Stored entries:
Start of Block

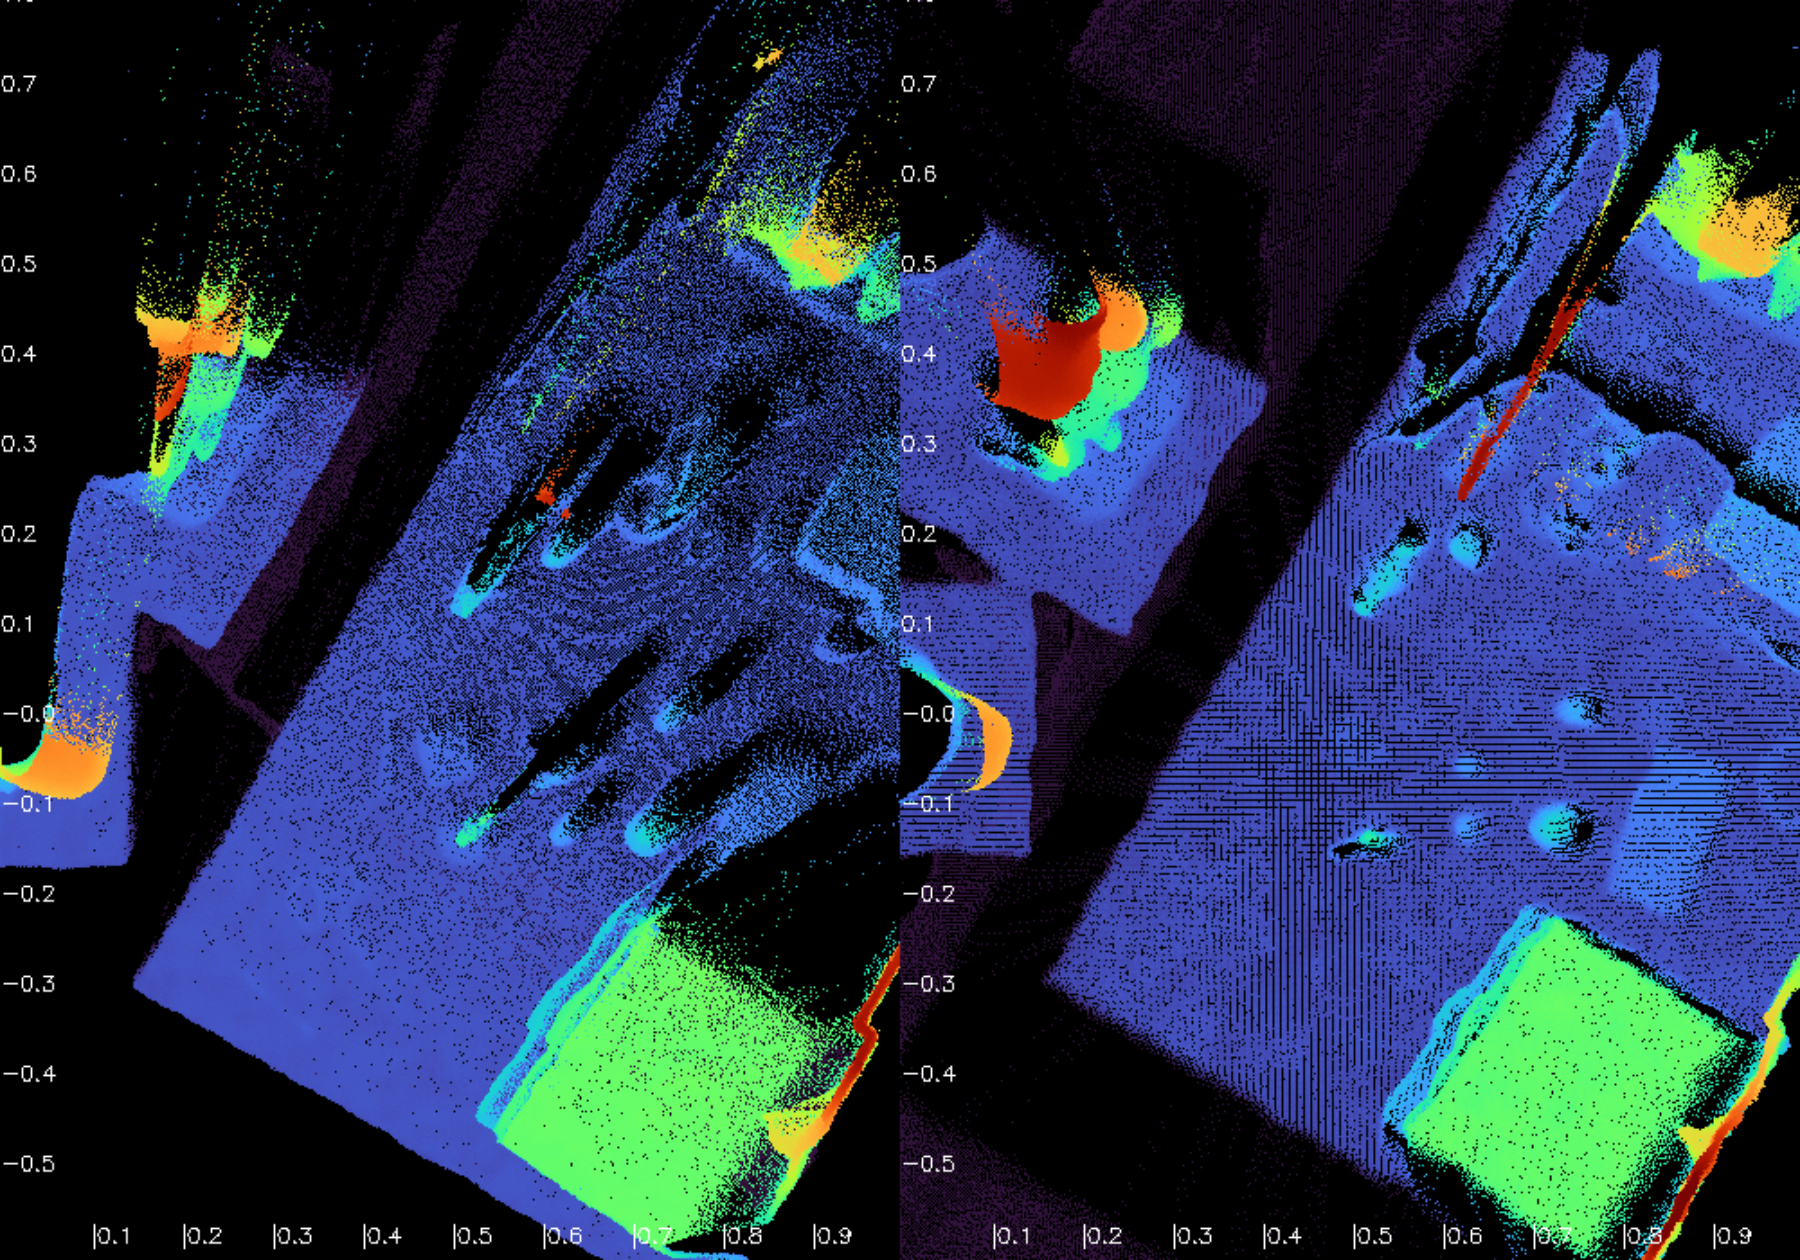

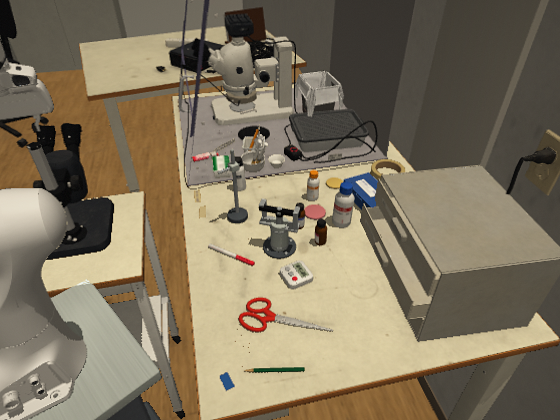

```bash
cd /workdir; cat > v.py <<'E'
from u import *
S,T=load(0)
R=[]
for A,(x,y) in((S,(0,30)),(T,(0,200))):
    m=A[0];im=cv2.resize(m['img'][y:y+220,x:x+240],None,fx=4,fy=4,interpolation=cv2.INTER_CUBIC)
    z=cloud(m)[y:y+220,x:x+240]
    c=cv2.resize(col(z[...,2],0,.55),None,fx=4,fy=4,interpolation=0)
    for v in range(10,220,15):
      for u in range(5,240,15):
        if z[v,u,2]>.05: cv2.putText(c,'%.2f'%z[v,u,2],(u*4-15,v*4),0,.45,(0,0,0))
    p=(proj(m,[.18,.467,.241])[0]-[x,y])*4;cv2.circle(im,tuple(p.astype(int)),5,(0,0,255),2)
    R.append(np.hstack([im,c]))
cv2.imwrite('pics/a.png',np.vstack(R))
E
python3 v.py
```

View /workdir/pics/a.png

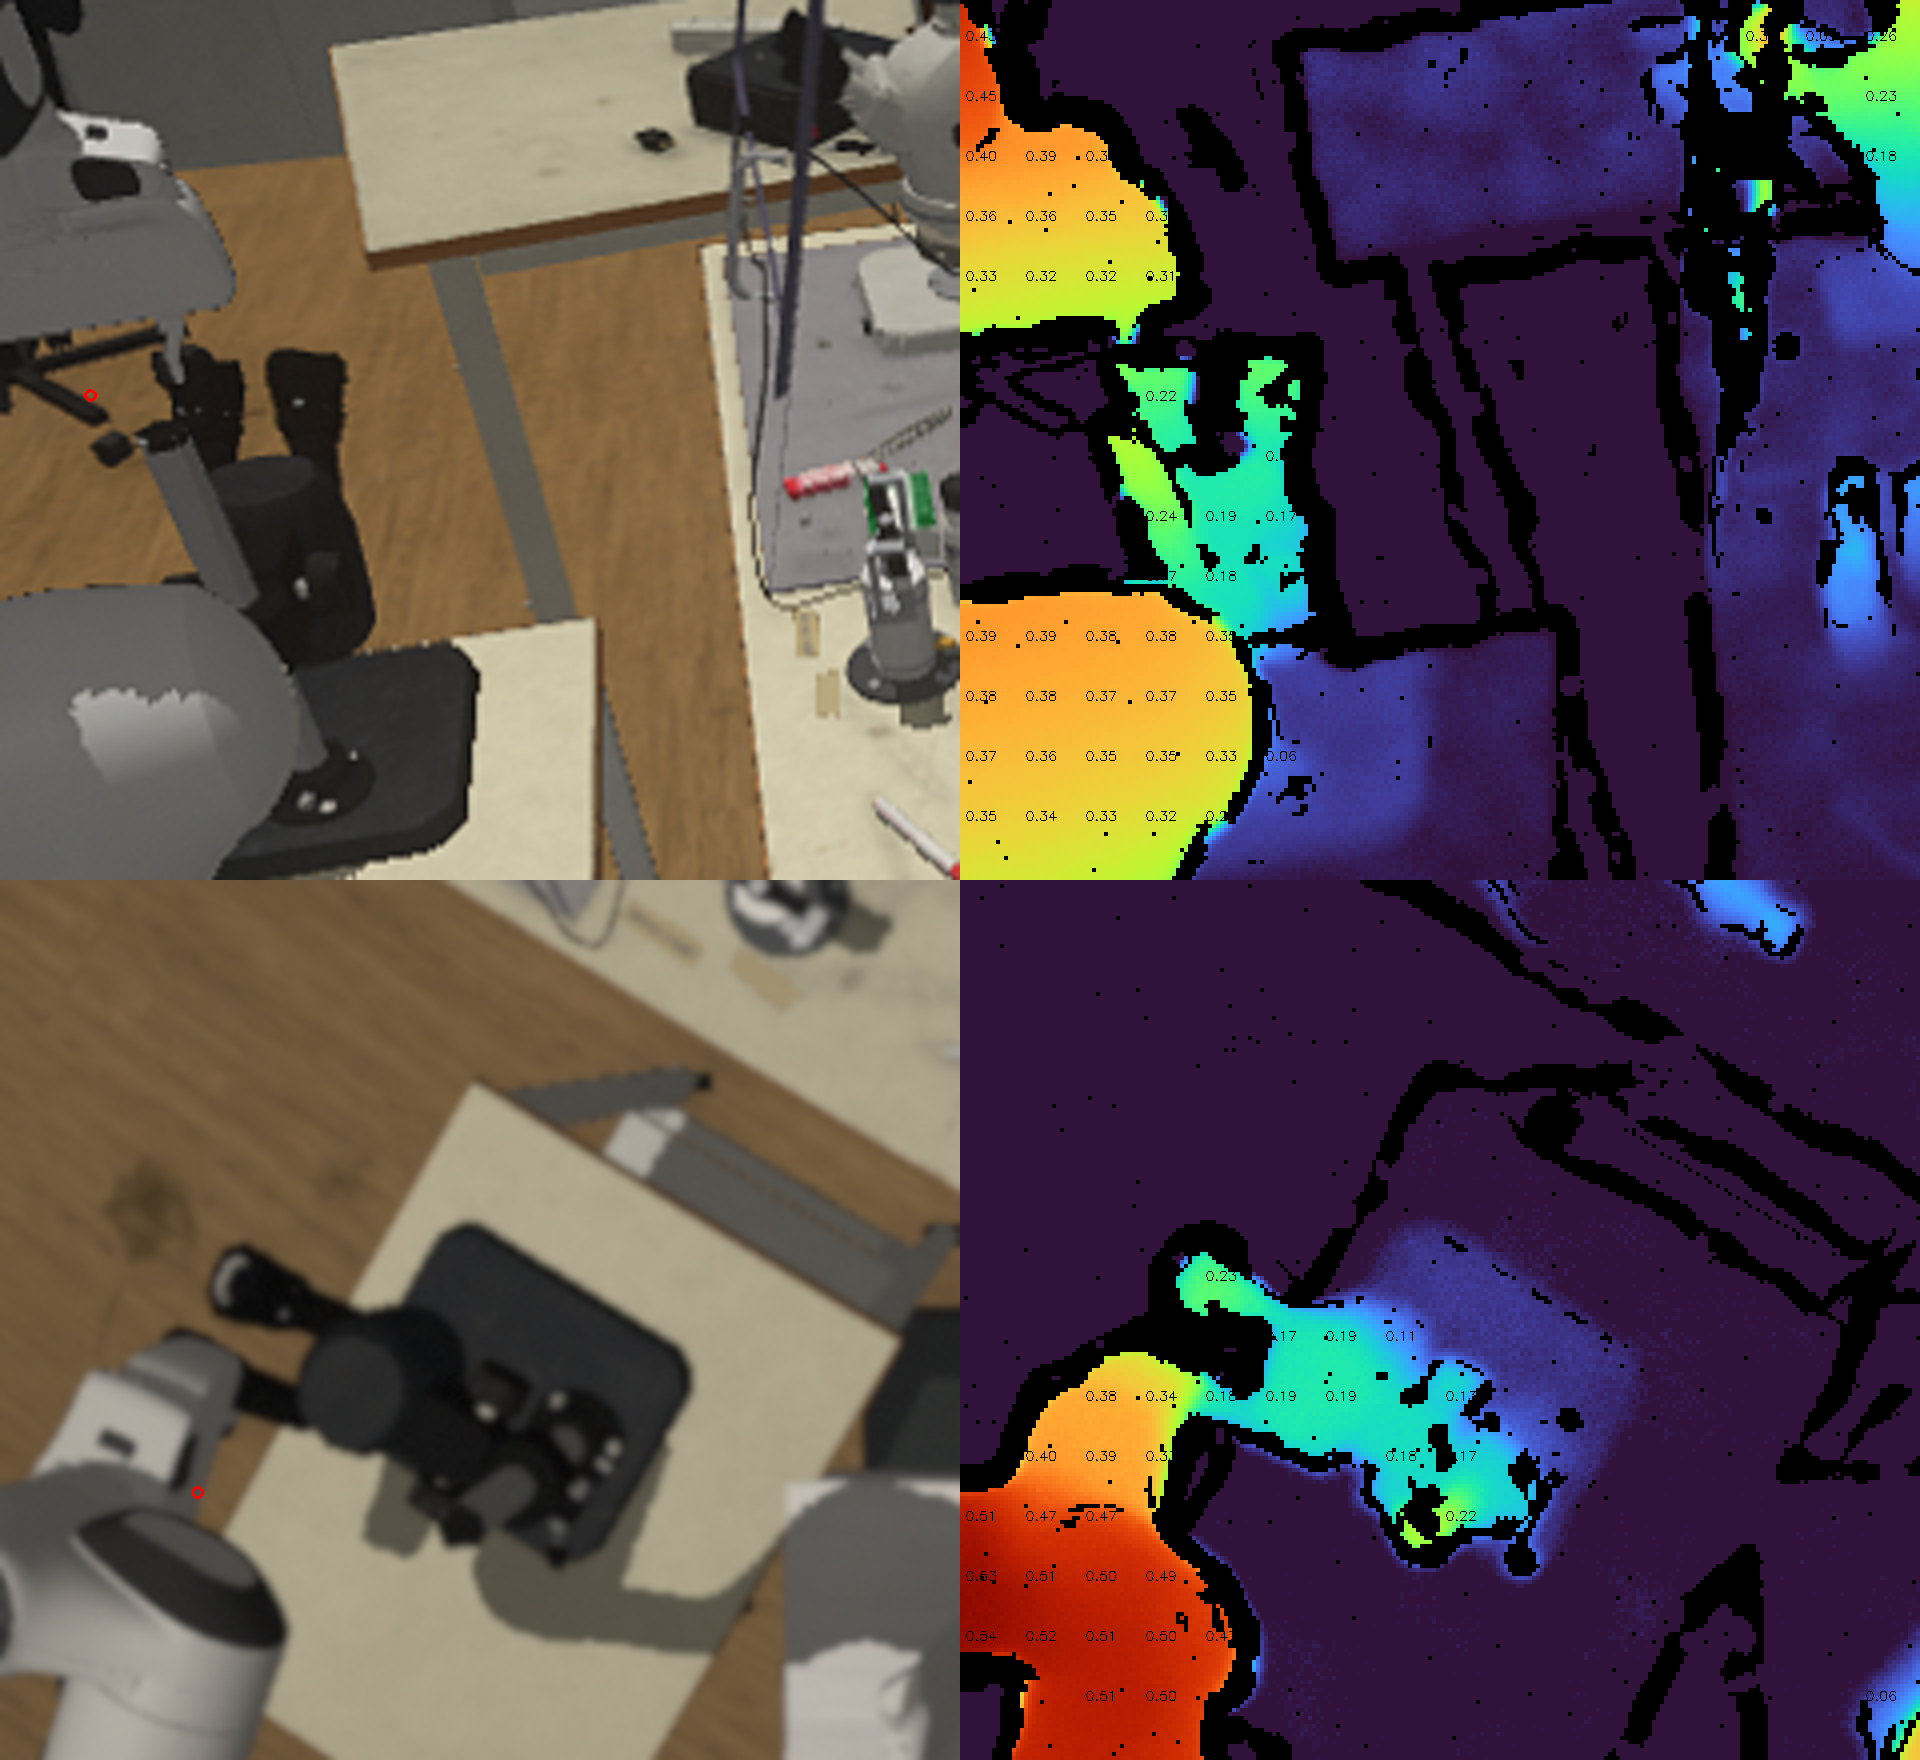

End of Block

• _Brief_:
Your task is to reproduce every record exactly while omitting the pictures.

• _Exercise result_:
```bash
cd /workdir; cat > v.py <<'E'
from u import *
S,T=load(0)
R=[]
for A,(x,y) in((S,(0,30)),(T,(0,200))):
    m=A[0];im=cv2.resize(m['img'][y:y+220,x:x+240],None,fx=4,fy=4,interpolation=cv2.INTER_CUBIC)
    z=cloud(m)[y:y+220,x:x+240]
    c=cv2.resize(col(z[...,2],0,.55),None,fx=4,fy=4,interpolation=0)
    for v in range(10,220,15):
      for u in range(5,240,15):
        if z[v,u,2]>.05: cv2.putText(c,'%.2f'%z[v,u,2],(u*4-15,v*4),0,.45,(0,0,0))
    p=(proj(m,[.18,.467,.241])[0]-[x,y])*4;cv2.circle(im,tuple(p.astype(int)),5,(0,0,255),2)
    R.append(np.hstack([im,c]))
cv2.imwrite('pics/a.png',np.vstack(R))
E
python3 v.py
```

View /workdir/pics/a.png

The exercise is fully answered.